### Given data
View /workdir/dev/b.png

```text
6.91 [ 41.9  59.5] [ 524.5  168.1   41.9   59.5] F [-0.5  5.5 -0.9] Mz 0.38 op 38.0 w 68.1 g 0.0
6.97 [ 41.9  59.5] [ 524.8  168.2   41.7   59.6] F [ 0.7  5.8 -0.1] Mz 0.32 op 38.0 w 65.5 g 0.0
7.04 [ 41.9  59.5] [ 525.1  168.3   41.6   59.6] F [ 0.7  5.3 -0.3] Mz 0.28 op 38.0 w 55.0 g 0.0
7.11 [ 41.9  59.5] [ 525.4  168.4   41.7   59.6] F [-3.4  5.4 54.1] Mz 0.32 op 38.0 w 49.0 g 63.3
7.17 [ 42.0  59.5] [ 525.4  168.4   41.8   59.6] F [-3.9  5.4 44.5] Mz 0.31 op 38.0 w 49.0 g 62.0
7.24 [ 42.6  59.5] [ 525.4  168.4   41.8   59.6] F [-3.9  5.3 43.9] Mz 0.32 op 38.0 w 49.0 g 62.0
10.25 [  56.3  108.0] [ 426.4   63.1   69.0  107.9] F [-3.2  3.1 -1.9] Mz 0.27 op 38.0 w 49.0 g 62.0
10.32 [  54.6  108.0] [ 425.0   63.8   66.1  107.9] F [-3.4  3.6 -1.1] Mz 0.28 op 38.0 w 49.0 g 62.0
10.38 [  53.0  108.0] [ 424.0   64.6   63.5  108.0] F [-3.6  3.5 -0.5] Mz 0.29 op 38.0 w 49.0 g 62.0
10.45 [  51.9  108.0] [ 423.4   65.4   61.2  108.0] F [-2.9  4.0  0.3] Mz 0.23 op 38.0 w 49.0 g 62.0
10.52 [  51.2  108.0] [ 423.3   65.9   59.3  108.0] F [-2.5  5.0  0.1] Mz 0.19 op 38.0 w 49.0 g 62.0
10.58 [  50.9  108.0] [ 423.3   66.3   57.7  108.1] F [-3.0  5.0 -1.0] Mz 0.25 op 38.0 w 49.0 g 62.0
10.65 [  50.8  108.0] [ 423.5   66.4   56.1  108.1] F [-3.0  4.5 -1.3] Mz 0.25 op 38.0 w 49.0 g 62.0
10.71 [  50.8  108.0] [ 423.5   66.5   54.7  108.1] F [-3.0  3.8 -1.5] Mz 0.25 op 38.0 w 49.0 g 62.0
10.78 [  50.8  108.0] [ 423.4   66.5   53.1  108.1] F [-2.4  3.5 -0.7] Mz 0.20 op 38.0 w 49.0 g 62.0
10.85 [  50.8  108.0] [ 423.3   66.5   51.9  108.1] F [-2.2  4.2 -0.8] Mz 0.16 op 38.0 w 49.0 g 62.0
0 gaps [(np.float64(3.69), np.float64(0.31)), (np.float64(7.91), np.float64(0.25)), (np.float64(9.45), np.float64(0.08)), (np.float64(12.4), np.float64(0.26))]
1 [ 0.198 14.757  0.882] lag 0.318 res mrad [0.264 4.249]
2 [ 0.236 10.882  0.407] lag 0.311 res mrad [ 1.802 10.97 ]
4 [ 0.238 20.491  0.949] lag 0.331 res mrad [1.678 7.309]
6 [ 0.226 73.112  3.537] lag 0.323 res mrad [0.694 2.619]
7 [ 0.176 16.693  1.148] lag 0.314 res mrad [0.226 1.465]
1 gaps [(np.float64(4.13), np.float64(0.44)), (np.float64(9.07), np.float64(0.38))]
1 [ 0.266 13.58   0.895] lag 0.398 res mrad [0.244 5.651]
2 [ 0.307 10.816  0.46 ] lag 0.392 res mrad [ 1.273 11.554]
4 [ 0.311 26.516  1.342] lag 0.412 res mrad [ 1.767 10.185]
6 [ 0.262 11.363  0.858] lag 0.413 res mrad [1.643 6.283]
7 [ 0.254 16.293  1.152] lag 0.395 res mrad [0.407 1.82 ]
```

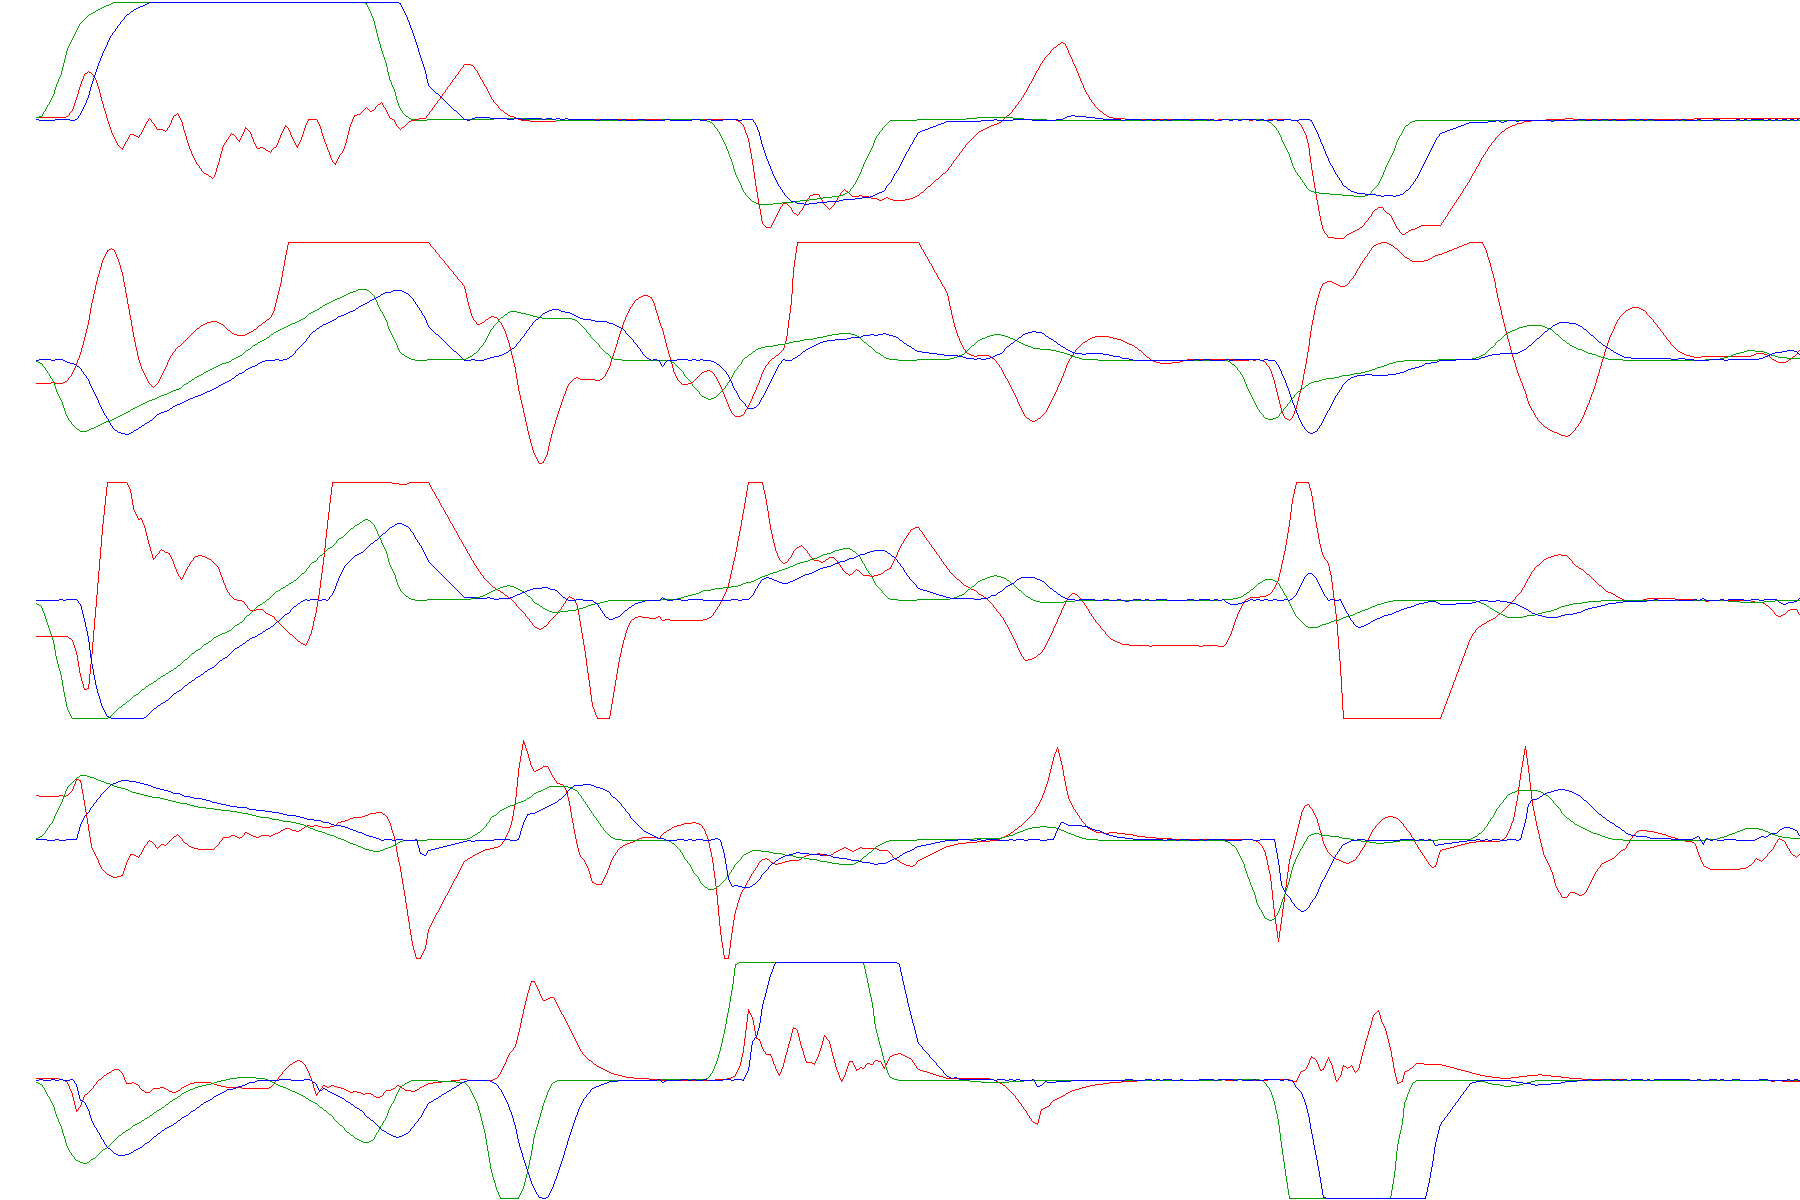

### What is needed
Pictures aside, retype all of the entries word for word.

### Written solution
View /workdir/dev/b.png

```text
6.91 [ 41.9  59.5] [ 524.5  168.1   41.9   59.5] F [-0.5  5.5 -0.9] Mz 0.38 op 38.0 w 68.1 g 0.0
6.97 [ 41.9  59.5] [ 524.8  168.2   41.7   59.6] F [ 0.7  5.8 -0.1] Mz 0.32 op 38.0 w 65.5 g 0.0
7.04 [ 41.9  59.5] [ 525.1  168.3   41.6   59.6] F [ 0.7  5.3 -0.3] Mz 0.28 op 38.0 w 55.0 g 0.0
7.11 [ 41.9  59.5] [ 525.4  168.4   41.7   59.6] F [-3.4  5.4 54.1] Mz 0.32 op 38.0 w 49.0 g 63.3
7.17 [ 42.0  59.5] [ 525.4  168.4   41.8   59.6] F [-3.9  5.4 44.5] Mz 0.31 op 38.0 w 49.0 g 62.0
7.24 [ 42.6  59.5] [ 525.4  168.4   41.8   59.6] F [-3.9  5.3 43.9] Mz 0.32 op 38.0 w 49.0 g 62.0
10.25 [  56.3  108.0] [ 426.4   63.1   69.0  107.9] F [-3.2  3.1 -1.9] Mz 0.27 op 38.0 w 49.0 g 62.0
10.32 [  54.6  108.0] [ 425.0   63.8   66.1  107.9] F [-3.4  3.6 -1.1] Mz 0.28 op 38.0 w 49.0 g 62.0
10.38 [  53.0  108.0] [ 424.0   64.6   63.5  108.0] F [-3.6  3.5 -0.5] Mz 0.29 op 38.0 w 49.0 g 62.0
10.45 [  51.9  108.0] [ 423.4   65.4   61.2  108.0] F [-2.9  4.0  0.3] Mz 0.23 op 38.0 w 49.0 g 62.0
10.52 [  51.2  108.0] [ 423.3   65.9   59.3  108.0] F [-2.5  5.0  0.1] Mz 0.19 op 38.0 w 49.0 g 62.0
10.58 [  50.9  108.0] [ 423.3   66.3   57.7  108.1] F [-3.0  5.0 -1.0] Mz 0.25 op 38.0 w 49.0 g 62.0
10.65 [  50.8  108.0] [ 423.5   66.4   56.1  108.1] F [-3.0  4.5 -1.3] Mz 0.25 op 38.0 w 49.0 g 62.0
10.71 [  50.8  108.0] [ 423.5   66.5   54.7  108.1] F [-3.0  3.8 -1.5] Mz 0.25 op 38.0 w 49.0 g 62.0
10.78 [  50.8  108.0] [ 423.4   66.5   53.1  108.1] F [-2.4  3.5 -0.7] Mz 0.20 op 38.0 w 49.0 g 62.0
10.85 [  50.8  108.0] [ 423.3   66.5   51.9  108.1] F [-2.2  4.2 -0.8] Mz 0.16 op 38.0 w 49.0 g 62.0
0 gaps [(np.float64(3.69), np.float64(0.31)), (np.float64(7.91), np.float64(0.25)), (np.float64(9.45), np.float64(0.08)), (np.float64(12.4), np.float64(0.26))]
1 [ 0.198 14.757  0.882] lag 0.318 res mrad [0.264 4.249]
2 [ 0.236 10.882  0.407] lag 0.311 res mrad [ 1.802 10.97 ]
4 [ 0.238 20.491  0.949] lag 0.331 res mrad [1.678 7.309]
6 [ 0.226 73.112  3.537] lag 0.323 res mrad [0.694 2.619]
7 [ 0.176 16.693  1.148] lag 0.314 res mrad [0.226 1.465]
1 gaps [(np.float64(4.13), np.float64(0.44)), (np.float64(9.07), np.float64(0.38))]
1 [ 0.266 13.58   0.895] lag 0.398 res mrad [0.244 5.651]
2 [ 0.307 10.816  0.46 ] lag 0.392 res mrad [ 1.273 11.554]
4 [ 0.311 26.516  1.342] lag 0.412 res mrad [ 1.767 10.185]
6 [ 0.262 11.363  0.858] lag 0.413 res mrad [1.643 6.283]
7 [ 0.254 16.293  1.152] lag 0.395 res mrad [0.407 1.82 ]
```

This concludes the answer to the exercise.